Al-Monitor Pro

Tunisia gains economic breathing room with boost from Saudi Arabia, but budget problems linger  

To:

Al-Monitor Pro Members

From:

Stephen Quillen

Tunis-based reporter covering politics, migration, and economics 

Date:

July 28, 2023

Bottom Line:

A $500 million boost from Saudi Arabia is providing short-term relief to Tunisia’s government as it struggles to meet debt obligations and cover the state budget. On July 20, Saudi Arabia committed to a $400 million soft loan and $100 million grant to the North African country, with the promise of further support in coming weeks. The funds will help Tunisia with upcoming financial challenges, such as a $500 million Eurobond payment due in October, and buy it time to continue arduous negotiations with the International Monetary Fund (IMF) over a stalled $1.9 billion loan package that many economists believe is necessary to avoid an eventual default.

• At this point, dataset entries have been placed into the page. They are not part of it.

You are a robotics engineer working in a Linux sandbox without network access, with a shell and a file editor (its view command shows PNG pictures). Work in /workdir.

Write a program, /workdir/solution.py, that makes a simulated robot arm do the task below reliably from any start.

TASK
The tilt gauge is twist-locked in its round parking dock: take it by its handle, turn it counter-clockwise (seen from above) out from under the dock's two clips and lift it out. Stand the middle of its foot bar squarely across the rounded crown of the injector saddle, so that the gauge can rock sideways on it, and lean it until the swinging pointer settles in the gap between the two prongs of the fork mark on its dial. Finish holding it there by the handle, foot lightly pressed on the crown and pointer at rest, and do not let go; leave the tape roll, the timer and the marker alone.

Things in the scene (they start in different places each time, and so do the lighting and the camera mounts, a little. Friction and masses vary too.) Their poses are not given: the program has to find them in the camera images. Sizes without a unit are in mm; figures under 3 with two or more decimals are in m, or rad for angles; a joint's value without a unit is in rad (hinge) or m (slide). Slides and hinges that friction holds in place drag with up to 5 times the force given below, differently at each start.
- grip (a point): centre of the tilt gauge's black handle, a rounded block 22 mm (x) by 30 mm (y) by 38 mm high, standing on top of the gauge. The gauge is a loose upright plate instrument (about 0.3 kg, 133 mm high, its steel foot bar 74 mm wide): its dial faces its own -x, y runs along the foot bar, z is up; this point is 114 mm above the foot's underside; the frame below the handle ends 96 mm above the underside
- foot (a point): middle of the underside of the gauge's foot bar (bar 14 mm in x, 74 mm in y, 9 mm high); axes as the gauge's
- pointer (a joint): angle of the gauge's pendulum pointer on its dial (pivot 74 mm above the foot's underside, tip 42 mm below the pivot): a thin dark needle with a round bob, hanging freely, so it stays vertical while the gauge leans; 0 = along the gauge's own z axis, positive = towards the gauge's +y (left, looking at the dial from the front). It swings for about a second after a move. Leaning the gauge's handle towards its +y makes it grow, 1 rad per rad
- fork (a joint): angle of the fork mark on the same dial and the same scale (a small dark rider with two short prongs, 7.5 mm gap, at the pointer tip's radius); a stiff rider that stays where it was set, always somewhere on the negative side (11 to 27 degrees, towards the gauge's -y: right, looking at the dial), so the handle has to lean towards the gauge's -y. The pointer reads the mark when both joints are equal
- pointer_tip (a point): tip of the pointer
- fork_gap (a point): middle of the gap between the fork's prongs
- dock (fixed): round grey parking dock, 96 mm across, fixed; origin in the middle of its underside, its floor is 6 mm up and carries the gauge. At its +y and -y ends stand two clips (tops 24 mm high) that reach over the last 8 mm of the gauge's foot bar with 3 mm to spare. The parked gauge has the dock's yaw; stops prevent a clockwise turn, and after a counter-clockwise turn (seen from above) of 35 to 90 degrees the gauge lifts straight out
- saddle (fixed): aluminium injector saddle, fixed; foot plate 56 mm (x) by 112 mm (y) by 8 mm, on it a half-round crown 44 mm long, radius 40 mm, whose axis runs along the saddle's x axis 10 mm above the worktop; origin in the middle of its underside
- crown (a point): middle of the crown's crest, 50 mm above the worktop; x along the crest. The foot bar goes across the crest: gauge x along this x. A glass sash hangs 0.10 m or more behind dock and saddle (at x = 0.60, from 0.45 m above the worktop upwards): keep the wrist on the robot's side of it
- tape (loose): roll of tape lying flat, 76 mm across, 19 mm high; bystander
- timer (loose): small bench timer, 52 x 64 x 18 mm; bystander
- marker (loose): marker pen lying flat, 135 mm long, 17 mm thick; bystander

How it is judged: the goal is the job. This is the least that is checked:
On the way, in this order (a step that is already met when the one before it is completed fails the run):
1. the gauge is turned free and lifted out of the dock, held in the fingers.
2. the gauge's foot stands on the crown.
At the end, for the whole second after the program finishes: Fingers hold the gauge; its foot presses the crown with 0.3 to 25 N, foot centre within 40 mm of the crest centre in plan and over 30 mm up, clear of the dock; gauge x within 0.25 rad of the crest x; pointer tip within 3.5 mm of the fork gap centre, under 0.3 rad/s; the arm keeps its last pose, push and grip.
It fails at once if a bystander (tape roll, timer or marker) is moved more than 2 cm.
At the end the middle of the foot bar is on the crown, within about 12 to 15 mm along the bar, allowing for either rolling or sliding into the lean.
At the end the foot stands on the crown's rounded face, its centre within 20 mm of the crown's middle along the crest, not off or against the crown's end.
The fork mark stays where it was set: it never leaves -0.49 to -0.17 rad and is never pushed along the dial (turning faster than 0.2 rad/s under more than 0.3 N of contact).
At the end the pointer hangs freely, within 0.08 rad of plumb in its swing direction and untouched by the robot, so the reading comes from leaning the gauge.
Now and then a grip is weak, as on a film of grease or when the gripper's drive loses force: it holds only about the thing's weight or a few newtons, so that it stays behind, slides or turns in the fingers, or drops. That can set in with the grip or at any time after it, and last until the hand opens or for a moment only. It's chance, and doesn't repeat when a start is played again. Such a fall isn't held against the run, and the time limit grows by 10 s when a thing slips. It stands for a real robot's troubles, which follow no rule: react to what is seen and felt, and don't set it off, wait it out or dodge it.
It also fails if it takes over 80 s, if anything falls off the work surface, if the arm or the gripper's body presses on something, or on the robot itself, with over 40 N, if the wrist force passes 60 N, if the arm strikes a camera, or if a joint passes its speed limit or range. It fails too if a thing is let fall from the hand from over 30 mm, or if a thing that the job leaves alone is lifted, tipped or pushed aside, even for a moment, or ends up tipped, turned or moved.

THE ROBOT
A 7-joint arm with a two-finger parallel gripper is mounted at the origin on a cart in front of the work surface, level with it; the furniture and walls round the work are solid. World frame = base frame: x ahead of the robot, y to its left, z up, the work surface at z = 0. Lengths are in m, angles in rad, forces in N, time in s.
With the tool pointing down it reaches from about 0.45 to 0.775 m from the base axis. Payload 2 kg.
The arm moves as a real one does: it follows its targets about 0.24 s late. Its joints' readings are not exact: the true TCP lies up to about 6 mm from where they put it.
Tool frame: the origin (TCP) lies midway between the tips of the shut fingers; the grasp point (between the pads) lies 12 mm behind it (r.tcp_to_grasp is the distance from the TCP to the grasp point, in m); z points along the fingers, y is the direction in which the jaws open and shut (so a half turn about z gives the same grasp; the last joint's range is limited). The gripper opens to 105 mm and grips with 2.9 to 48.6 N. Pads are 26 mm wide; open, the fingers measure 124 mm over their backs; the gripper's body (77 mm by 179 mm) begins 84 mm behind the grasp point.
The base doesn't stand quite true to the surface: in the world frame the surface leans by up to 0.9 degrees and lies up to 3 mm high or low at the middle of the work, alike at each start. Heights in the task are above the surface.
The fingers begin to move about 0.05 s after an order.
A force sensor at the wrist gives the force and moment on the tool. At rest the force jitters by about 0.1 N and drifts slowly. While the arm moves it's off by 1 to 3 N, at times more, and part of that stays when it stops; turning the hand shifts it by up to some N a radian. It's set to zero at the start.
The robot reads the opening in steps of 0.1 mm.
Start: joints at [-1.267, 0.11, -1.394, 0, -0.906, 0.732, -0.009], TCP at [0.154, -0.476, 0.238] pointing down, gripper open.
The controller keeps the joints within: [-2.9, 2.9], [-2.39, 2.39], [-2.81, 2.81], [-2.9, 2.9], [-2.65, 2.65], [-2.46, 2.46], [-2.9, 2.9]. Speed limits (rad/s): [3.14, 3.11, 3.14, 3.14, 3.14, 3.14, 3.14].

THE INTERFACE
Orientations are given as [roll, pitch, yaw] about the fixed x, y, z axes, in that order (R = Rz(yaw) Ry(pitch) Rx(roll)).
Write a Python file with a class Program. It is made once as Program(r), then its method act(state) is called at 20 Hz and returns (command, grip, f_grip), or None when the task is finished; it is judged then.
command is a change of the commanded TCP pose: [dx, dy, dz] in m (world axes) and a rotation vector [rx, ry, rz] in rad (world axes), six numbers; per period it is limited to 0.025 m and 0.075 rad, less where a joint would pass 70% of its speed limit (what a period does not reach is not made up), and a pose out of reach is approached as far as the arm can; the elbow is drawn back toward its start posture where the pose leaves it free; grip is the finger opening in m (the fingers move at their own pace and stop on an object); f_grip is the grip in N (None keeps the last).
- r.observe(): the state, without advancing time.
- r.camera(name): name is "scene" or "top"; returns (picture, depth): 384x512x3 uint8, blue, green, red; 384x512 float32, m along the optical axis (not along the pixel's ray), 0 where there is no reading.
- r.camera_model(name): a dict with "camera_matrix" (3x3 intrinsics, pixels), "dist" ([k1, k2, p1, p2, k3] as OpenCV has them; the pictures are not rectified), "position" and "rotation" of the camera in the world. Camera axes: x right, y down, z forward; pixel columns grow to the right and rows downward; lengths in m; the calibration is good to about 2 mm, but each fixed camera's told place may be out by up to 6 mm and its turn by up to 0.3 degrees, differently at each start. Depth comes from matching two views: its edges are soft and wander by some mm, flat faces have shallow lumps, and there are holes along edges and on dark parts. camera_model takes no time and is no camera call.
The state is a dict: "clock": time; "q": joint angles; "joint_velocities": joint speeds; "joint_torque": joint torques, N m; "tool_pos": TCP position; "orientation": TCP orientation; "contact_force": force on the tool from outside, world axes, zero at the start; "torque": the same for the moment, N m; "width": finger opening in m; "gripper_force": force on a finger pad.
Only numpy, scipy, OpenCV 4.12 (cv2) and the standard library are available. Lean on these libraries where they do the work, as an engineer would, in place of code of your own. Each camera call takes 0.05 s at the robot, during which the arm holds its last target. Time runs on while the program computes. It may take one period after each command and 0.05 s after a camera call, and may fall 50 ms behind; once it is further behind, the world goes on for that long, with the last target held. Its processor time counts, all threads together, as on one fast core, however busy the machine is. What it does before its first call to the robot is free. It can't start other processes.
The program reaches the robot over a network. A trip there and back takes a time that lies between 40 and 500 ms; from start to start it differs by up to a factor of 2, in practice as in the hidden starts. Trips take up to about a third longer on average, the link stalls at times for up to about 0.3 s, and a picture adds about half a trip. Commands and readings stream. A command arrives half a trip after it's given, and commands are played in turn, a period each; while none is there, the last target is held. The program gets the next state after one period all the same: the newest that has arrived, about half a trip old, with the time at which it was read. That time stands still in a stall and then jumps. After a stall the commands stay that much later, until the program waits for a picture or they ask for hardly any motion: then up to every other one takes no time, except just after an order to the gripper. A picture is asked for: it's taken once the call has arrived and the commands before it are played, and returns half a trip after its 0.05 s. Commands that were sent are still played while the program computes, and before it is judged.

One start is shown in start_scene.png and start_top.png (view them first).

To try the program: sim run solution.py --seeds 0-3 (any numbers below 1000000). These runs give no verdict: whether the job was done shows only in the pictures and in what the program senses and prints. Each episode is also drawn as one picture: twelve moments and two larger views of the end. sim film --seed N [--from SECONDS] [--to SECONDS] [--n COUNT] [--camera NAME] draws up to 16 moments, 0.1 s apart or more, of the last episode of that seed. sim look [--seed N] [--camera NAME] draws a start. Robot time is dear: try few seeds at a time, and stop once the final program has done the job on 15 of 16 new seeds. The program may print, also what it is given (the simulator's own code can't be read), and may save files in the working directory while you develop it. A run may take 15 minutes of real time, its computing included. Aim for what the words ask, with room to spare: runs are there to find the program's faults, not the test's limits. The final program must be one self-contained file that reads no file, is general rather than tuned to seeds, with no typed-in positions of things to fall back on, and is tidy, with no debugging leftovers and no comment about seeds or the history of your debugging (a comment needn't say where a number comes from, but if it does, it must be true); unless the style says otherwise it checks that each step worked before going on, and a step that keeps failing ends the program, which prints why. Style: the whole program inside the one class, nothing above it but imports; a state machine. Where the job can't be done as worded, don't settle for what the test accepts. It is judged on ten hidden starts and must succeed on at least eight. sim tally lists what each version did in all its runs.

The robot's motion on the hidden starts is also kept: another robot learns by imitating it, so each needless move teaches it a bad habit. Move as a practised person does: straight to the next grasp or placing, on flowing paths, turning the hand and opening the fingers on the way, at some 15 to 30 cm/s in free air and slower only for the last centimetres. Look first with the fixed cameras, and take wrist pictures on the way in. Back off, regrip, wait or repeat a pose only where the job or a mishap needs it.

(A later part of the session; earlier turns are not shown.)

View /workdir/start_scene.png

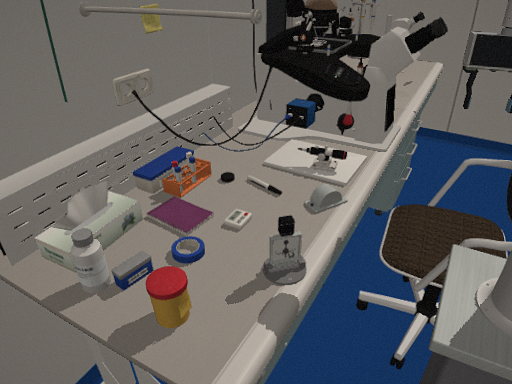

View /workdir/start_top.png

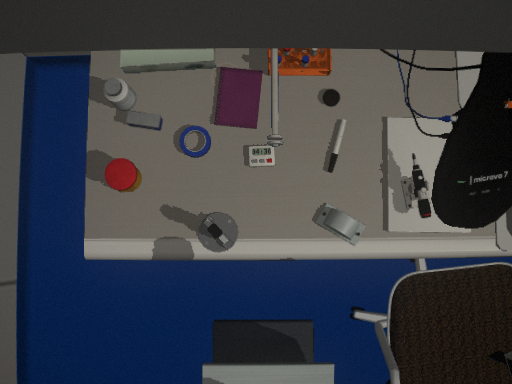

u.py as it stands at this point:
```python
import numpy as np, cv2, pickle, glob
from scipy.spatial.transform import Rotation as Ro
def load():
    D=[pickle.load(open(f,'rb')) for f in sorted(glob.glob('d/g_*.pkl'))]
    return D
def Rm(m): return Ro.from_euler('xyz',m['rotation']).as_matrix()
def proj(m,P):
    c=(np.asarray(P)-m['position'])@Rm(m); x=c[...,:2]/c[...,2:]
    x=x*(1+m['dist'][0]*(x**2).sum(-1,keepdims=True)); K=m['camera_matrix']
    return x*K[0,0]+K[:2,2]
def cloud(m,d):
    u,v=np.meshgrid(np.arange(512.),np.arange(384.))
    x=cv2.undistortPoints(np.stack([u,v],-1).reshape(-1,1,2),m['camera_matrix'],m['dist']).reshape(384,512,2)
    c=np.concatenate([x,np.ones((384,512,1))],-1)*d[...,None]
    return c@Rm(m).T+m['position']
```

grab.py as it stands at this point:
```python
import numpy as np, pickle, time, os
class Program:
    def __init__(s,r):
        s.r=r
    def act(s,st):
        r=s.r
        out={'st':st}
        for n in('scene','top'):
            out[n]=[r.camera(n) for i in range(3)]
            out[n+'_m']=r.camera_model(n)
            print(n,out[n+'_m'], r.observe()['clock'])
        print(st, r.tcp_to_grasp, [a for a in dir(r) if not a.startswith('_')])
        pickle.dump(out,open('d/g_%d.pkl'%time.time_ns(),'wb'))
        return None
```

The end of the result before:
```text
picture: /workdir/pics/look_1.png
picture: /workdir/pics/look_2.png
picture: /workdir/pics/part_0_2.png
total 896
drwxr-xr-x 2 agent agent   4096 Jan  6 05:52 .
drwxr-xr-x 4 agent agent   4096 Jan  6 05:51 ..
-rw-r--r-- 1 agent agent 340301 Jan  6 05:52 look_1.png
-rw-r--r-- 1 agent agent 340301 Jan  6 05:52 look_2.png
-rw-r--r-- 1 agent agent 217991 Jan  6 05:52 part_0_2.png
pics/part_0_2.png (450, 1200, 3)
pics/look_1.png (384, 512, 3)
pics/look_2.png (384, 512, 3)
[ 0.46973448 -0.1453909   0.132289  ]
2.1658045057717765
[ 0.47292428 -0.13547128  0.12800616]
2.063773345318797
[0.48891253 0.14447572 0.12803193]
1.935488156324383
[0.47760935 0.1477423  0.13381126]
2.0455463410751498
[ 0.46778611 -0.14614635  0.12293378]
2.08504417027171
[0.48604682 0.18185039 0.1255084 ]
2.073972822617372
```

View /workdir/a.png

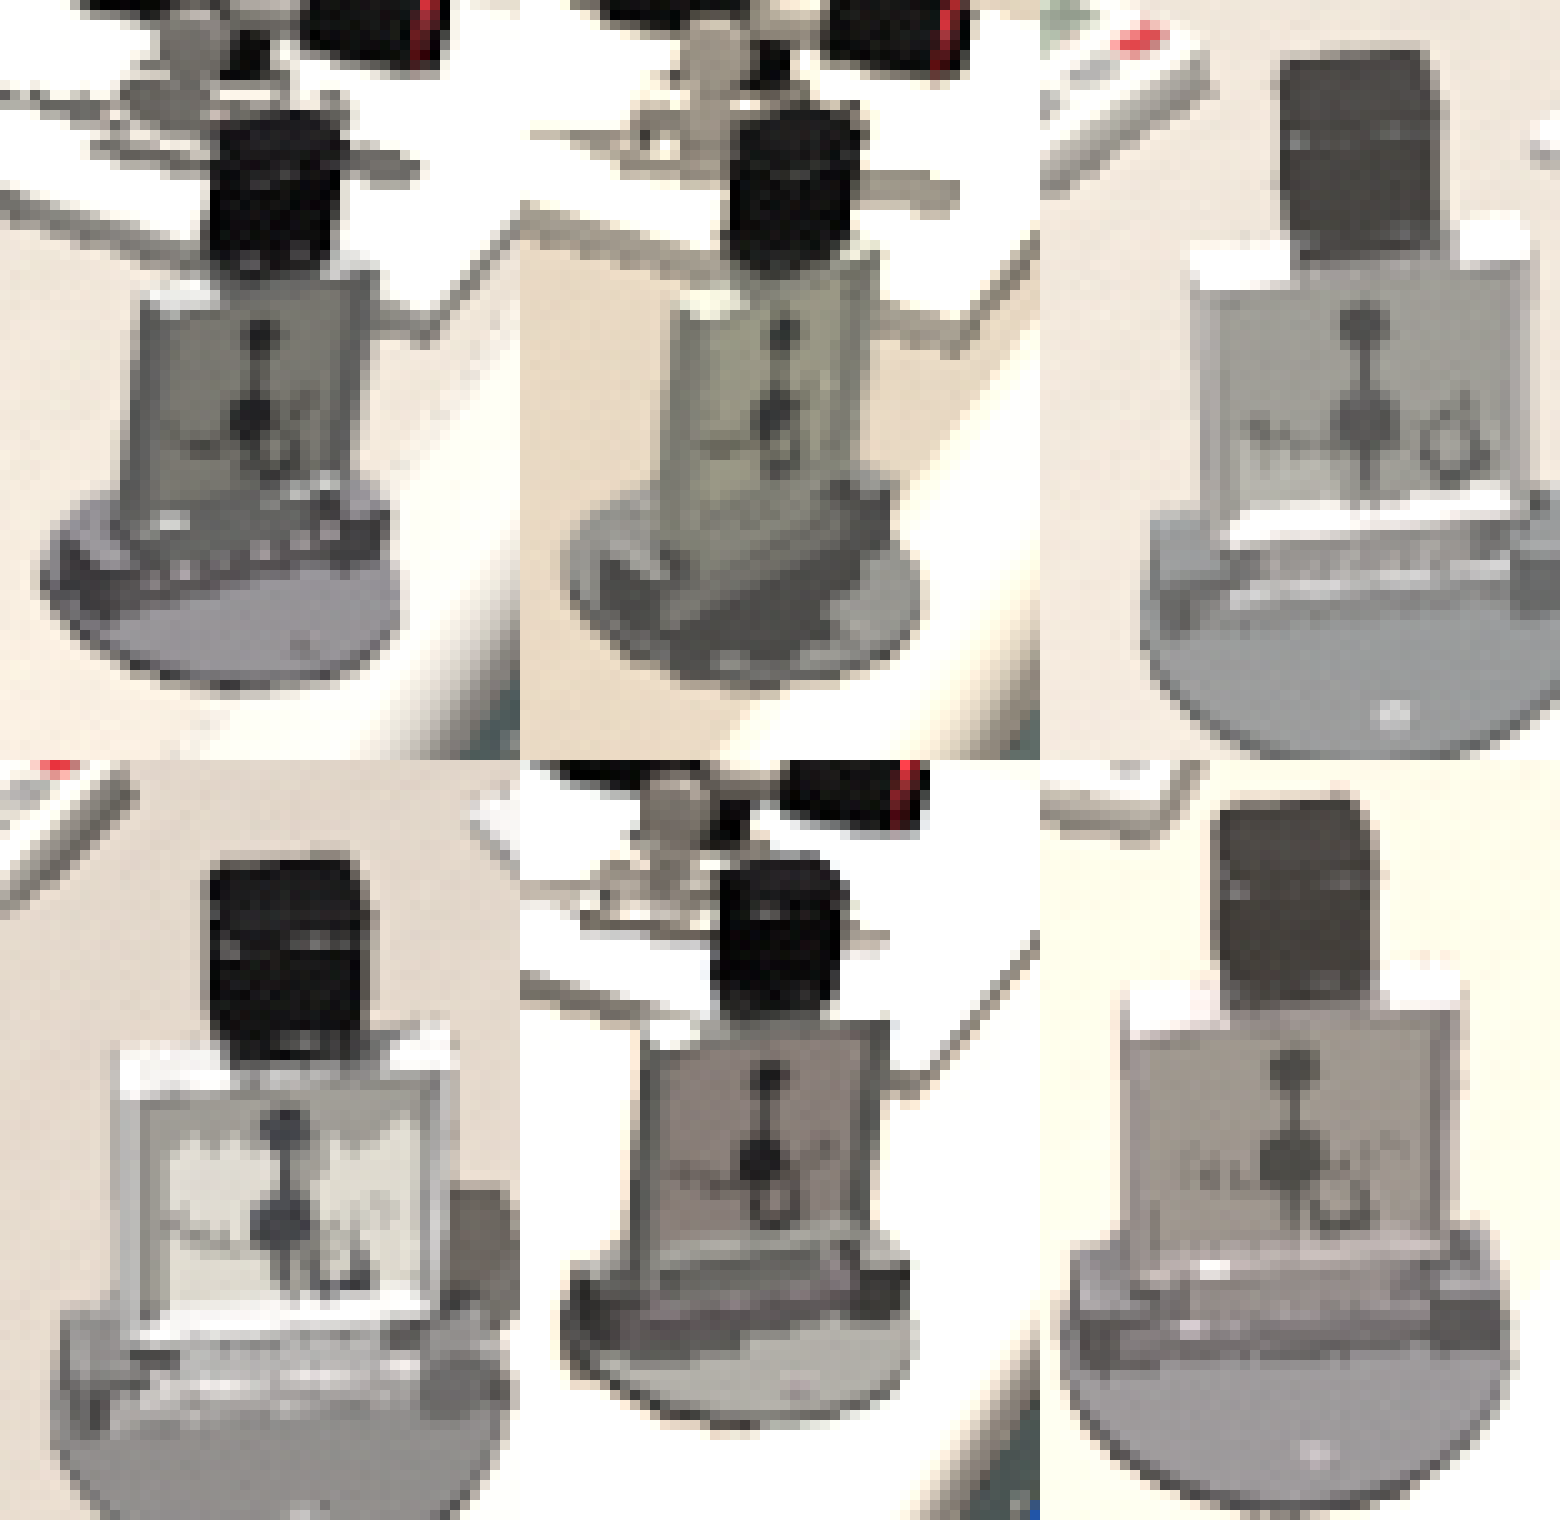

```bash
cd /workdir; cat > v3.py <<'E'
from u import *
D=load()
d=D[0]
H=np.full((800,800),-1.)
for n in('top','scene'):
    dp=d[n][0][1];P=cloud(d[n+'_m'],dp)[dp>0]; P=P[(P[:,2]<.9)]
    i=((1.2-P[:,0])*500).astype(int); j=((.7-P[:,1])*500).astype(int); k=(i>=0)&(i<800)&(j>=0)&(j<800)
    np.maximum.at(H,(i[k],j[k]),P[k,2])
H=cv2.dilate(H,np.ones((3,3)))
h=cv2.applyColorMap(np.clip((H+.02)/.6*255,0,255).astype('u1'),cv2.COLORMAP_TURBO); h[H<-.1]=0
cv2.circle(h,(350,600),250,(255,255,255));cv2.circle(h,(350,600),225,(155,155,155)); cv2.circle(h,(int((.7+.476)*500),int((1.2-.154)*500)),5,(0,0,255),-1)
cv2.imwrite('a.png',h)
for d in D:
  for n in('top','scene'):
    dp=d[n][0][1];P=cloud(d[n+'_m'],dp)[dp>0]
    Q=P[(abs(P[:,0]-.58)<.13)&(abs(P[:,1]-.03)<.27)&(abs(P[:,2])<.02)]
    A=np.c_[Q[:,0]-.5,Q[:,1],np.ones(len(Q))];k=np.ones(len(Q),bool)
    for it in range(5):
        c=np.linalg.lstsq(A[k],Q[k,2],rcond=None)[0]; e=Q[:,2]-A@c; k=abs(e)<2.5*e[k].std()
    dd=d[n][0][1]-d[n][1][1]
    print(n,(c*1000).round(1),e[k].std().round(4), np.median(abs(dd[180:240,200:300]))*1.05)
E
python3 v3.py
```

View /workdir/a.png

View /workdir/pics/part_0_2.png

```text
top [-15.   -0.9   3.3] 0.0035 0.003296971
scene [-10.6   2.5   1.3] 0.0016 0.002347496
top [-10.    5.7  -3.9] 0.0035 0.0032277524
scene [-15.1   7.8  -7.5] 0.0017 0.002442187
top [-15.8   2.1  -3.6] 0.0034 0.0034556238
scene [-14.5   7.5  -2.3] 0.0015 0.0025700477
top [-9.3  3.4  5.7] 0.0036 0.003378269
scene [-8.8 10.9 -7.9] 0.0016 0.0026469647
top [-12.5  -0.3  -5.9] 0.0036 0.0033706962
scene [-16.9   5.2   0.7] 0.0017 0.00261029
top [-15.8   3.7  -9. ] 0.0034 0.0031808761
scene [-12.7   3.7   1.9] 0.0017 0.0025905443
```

However, the Tunisian president’s refusal to commit to reforms the IMF loan is conditioned on, particularly subsidy cuts, means such an agreement is likely still far off, leaving Tunisia’s finances teetering on the edge indefinitely.  

Background Facts:
  • Tunisia’s public finances have gone from bad to worse in 2023. Debt now accounts for more than 80% of GDP and major repayment deadlines in foreign currency are looming, including $500 million in Eurobonds this year and $850 million in Eurobonds in 2024. To get through the year, Tunisia needs $5-7 billion in external financing.  
  • With its debt piling up, credit rating agency Fitch recently downgraded Tunisia’s credit score to CCC-, indicating a high risk of default on its loans. It made the determination based on uncertainty surrounding Tunisia’s ability to mobilize enough funds to meet its “large financing requirement.”  
  • To avert a default and foster economic recovery, the IMF and Tunisia have long been negotiating a $1.9 million loan package, to be distributed in four tranches. The loan package is conditional on stringent reforms, such as subsidy cuts and the privatization of money-losing state-owned enterprises. While Tunisia’s government initially agreed to such reforms in October 2022, President Kais Saied has since changed course, saying he will not accept “foreign diktats” that jeopardize the poor.  
  • The Tunisian government is working on a counter-proposal to the IMF deal, focused on tax increases to the rich, but economists are skeptical such a plan would generate enough revenue to fill Tunisia’s budget gap or sway the IMF.  
  • The European Union (EU), eager to secure Tunisia’s cooperation in curbing soaring migration across the Mediterranean, recently pledged $200 million to Tunisia, including $112 million dedicated to border control. The EU has put forward $1 billion in additional financing, including $165 million in immediate budget support, but this appears to be at least partially conditional on the IMF deal closing.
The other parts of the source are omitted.